Dirac--Bianconi Graph Neural Networks -- Enabling Non-Diffusive Long-Range Graph Predictions

TL;DR

This paper introduces Dirac--Bianconi GNNs (DBGNNs), a novel architecture based on the topological Dirac equation, enabling non-diffusive, long-range graph predictions that outperform traditional message passing neural networks.

Contribution

The paper presents DBGNNs, a new GNN architecture inspired by the topological Dirac equation, offering a fundamentally different approach to exploring graph geometry and long-range information propagation.

Findings

DBGNNs outperform conventional MPNNs in long-range predictions.

Experimental results on power grid stability and peptide properties show superior accuracy.

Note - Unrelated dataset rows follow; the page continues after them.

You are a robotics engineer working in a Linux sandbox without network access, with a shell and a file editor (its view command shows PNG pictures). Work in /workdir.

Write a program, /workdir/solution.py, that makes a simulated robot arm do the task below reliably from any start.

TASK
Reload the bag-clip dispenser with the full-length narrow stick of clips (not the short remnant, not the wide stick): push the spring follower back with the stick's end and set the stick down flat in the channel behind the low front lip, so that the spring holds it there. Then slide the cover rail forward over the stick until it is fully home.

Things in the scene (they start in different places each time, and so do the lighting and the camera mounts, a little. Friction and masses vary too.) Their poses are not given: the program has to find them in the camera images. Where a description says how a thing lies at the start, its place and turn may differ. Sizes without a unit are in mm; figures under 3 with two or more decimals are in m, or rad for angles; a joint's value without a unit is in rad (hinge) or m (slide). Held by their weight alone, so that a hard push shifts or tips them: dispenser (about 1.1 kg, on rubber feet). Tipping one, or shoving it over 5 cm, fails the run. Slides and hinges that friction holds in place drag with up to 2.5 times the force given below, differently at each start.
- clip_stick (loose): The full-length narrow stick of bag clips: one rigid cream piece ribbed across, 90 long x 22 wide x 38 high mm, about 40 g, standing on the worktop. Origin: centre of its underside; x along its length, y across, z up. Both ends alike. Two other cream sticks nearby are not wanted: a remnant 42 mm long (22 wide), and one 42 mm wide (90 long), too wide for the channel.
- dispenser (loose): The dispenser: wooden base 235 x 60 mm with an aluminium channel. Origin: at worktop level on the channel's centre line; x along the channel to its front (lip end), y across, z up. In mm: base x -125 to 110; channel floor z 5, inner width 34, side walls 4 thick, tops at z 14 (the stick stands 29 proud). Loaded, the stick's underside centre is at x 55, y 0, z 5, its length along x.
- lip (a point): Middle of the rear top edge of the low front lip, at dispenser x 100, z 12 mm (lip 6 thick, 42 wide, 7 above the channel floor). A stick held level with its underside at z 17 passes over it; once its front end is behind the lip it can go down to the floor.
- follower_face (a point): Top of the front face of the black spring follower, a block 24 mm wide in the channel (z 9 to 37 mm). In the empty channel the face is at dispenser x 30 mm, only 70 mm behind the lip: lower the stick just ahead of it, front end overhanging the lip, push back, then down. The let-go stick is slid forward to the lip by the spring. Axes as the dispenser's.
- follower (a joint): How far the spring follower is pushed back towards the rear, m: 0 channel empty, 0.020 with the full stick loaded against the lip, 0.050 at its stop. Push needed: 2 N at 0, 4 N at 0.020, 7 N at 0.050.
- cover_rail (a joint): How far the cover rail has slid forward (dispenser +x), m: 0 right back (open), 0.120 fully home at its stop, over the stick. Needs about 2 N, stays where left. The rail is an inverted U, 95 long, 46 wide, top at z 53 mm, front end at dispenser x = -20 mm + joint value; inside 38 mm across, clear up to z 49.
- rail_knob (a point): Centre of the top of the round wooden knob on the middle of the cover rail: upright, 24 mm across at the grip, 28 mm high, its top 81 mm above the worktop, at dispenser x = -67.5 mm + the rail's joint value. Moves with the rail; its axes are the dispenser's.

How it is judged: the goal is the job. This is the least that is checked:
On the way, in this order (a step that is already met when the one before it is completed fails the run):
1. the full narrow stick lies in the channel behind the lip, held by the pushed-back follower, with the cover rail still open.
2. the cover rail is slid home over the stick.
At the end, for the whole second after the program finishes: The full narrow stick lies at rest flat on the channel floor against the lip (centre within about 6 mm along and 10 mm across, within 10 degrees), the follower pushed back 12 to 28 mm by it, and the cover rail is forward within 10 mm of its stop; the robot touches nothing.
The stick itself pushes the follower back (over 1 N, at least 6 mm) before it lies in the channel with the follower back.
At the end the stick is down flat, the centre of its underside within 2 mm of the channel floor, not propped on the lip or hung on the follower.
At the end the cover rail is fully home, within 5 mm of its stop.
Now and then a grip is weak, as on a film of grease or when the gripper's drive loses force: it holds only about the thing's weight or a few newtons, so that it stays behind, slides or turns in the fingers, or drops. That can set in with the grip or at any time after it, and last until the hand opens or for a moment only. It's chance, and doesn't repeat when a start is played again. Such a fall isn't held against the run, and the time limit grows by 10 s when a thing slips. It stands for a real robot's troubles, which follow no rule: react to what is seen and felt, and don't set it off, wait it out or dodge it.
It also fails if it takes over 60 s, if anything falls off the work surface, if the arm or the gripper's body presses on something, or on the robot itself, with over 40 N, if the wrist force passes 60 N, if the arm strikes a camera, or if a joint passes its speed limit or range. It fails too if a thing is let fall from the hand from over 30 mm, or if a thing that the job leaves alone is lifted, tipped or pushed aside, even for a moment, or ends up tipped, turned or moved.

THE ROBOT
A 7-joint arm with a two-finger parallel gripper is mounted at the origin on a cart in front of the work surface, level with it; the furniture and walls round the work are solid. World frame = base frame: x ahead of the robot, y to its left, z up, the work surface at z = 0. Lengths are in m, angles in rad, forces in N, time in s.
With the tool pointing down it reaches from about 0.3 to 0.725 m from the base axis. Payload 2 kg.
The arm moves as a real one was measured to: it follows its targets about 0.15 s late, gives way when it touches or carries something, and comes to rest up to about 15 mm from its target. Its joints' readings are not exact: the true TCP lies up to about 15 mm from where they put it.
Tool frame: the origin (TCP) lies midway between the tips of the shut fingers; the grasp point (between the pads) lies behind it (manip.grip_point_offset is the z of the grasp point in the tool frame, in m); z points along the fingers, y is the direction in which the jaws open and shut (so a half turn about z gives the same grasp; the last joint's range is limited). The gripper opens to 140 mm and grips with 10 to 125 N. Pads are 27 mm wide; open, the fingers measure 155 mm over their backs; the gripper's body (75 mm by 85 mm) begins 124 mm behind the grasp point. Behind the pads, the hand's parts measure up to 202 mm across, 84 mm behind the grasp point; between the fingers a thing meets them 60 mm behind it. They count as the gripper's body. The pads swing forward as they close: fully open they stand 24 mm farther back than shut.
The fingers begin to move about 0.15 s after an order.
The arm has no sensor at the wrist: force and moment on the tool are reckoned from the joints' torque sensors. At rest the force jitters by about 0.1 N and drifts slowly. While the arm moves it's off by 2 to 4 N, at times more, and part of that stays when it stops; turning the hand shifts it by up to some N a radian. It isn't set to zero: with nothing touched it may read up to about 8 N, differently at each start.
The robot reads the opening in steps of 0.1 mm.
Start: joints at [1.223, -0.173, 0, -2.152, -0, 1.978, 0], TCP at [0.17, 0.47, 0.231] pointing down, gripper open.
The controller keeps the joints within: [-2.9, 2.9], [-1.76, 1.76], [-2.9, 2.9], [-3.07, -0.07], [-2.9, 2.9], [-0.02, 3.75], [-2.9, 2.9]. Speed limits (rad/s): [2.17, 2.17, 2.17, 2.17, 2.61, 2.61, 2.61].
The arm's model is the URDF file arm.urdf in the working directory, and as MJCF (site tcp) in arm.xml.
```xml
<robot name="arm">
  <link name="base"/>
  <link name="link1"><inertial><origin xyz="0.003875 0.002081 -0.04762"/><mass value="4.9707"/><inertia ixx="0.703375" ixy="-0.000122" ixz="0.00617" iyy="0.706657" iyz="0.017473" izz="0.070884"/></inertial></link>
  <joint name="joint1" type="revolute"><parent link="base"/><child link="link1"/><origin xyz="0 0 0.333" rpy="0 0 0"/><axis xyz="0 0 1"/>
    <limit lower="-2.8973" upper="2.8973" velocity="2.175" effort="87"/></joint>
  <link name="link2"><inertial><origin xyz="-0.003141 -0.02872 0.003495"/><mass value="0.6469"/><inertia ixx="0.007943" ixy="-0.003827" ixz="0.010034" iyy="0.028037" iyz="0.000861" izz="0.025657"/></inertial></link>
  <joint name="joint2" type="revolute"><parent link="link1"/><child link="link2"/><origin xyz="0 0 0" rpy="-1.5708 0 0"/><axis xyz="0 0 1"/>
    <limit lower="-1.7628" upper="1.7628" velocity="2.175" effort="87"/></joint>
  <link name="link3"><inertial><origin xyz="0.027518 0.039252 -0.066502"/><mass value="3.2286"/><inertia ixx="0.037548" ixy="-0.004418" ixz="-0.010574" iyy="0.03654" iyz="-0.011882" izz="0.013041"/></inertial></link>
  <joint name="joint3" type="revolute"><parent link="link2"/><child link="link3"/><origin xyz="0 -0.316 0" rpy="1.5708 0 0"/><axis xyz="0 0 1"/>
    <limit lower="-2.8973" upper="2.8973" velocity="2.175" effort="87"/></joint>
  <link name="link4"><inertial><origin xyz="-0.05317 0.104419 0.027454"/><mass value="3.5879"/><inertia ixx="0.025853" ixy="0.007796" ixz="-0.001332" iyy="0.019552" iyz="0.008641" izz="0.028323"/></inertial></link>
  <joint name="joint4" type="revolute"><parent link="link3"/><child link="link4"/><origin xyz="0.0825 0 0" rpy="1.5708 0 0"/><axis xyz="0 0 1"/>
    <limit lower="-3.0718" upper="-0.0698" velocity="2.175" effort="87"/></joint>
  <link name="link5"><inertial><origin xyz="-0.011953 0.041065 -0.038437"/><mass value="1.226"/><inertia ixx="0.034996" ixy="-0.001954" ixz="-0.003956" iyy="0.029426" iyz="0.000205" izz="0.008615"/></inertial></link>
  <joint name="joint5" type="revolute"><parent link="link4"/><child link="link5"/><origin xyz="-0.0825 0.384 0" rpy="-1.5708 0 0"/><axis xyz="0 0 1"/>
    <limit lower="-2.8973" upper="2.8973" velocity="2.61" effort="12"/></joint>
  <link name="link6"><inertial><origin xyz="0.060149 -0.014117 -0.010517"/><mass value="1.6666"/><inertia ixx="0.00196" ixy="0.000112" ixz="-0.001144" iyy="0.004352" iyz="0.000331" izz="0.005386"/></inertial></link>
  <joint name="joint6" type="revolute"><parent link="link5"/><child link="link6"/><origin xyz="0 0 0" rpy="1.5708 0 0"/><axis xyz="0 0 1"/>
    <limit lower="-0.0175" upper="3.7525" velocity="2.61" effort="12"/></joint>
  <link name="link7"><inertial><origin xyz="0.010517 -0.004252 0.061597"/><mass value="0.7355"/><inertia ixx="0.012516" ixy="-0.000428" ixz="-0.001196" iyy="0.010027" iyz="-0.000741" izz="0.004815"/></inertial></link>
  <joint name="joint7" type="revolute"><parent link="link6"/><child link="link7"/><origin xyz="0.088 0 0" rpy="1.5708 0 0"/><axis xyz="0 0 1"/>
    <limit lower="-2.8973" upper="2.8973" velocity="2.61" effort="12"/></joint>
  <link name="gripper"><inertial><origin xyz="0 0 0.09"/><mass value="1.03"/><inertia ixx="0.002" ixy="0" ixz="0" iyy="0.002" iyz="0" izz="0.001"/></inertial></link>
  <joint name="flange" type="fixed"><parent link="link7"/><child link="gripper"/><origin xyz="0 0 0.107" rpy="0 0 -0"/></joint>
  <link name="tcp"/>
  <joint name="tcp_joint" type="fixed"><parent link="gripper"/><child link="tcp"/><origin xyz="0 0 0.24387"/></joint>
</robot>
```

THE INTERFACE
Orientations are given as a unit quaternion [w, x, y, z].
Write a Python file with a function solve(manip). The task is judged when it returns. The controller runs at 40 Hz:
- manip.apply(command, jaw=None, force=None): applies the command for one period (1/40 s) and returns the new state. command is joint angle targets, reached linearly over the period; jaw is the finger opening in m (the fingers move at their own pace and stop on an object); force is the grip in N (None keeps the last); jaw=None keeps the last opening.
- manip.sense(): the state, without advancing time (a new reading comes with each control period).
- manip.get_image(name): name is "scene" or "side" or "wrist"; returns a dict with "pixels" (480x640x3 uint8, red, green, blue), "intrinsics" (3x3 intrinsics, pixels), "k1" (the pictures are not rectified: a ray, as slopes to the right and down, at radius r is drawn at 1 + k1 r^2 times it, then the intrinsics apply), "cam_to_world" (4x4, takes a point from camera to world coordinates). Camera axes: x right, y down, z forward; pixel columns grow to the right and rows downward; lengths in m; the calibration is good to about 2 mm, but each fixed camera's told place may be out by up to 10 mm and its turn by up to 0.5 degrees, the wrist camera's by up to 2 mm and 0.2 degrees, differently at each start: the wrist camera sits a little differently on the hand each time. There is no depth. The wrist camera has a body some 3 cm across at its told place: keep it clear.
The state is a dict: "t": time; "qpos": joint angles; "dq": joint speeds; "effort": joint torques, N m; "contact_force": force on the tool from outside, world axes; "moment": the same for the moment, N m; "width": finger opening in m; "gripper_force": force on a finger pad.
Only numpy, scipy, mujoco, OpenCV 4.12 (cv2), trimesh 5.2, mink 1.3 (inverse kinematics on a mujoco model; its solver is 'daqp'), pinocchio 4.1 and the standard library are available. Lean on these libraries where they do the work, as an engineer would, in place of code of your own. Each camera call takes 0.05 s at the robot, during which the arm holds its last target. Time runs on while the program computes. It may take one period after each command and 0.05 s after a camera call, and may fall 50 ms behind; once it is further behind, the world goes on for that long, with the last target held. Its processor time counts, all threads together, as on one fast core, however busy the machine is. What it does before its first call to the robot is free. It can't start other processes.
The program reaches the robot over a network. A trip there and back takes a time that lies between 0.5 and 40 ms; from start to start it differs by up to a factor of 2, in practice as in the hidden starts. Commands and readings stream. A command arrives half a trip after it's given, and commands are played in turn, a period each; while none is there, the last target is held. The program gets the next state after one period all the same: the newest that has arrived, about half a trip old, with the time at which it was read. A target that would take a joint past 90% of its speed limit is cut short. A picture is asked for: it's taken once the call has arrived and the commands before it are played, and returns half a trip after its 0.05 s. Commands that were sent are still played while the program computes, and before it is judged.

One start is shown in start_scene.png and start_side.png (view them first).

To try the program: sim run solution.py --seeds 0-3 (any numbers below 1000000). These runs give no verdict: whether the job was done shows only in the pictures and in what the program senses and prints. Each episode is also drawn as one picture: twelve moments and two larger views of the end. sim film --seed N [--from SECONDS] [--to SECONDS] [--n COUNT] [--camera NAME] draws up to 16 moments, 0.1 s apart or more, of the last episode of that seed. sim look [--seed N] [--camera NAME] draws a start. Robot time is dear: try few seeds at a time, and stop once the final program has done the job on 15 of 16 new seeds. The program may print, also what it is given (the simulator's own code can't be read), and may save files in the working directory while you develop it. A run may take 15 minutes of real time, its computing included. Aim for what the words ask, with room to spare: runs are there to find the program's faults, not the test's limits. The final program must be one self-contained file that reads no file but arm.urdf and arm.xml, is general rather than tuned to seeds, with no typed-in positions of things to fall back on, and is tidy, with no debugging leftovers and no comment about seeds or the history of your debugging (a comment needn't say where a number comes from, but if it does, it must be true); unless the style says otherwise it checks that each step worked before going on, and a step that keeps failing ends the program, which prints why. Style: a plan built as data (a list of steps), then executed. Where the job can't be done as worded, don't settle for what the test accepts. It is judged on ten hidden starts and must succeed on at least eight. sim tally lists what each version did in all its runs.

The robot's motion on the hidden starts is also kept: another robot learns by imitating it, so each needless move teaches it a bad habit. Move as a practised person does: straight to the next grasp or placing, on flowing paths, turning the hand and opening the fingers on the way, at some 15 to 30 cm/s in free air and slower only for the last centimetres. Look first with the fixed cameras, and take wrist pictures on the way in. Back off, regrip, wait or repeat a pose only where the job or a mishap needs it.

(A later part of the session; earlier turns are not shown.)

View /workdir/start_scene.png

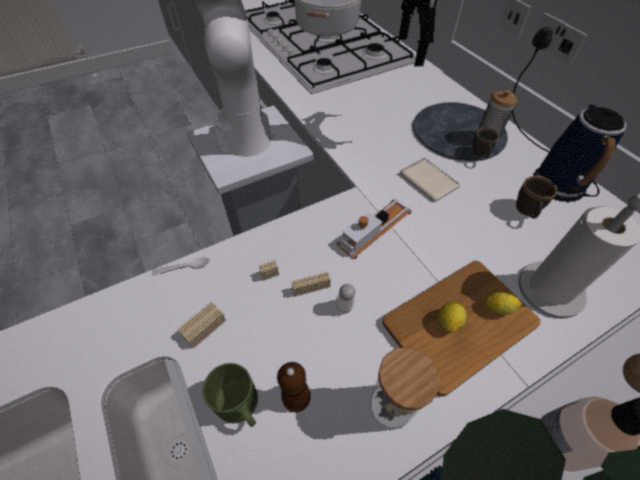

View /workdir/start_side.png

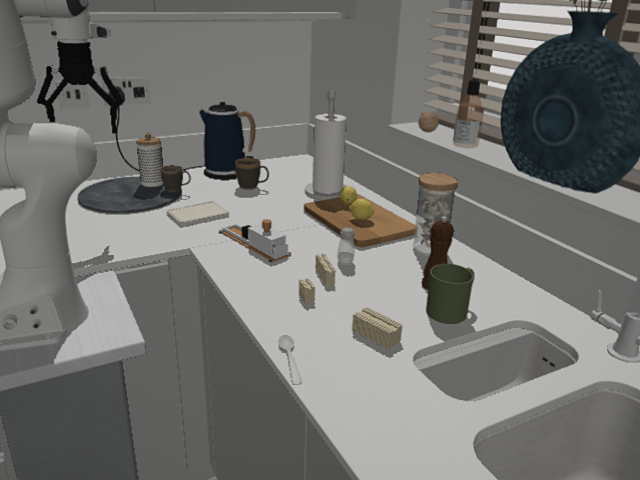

DBGNNs explore graph geometry in a non-diffusive, coherent manner.

Abstract

The geometry of a graph is encoded in dynamical processes on the graph. Many graph neural network (GNN) architectures are inspired by such dynamical systems, typically based on the graph Laplacian. Here, we introduce Dirac--Bianconi GNNs (DBGNNs), which are based on the topological Dirac equation recently proposed by Bianconi. Based on the graph Laplacian, we demonstrate that DBGNNs explore the geometry of the graph in a fundamentally different way than conventional message passing neural networks (MPNNs). While regular MPNNs propagate features diffusively, analogous to the heat equation, DBGNNs allow for coherent long-range propagation. Experimental results showcase the superior performance of DBGNNs over existing conventional MPNNs for long-range predictions of power grid stability and peptide properties. This study highlights the effectiveness of DBGNNs in capturing intricate graph dynamics, providing notable advancements in GNN architectures.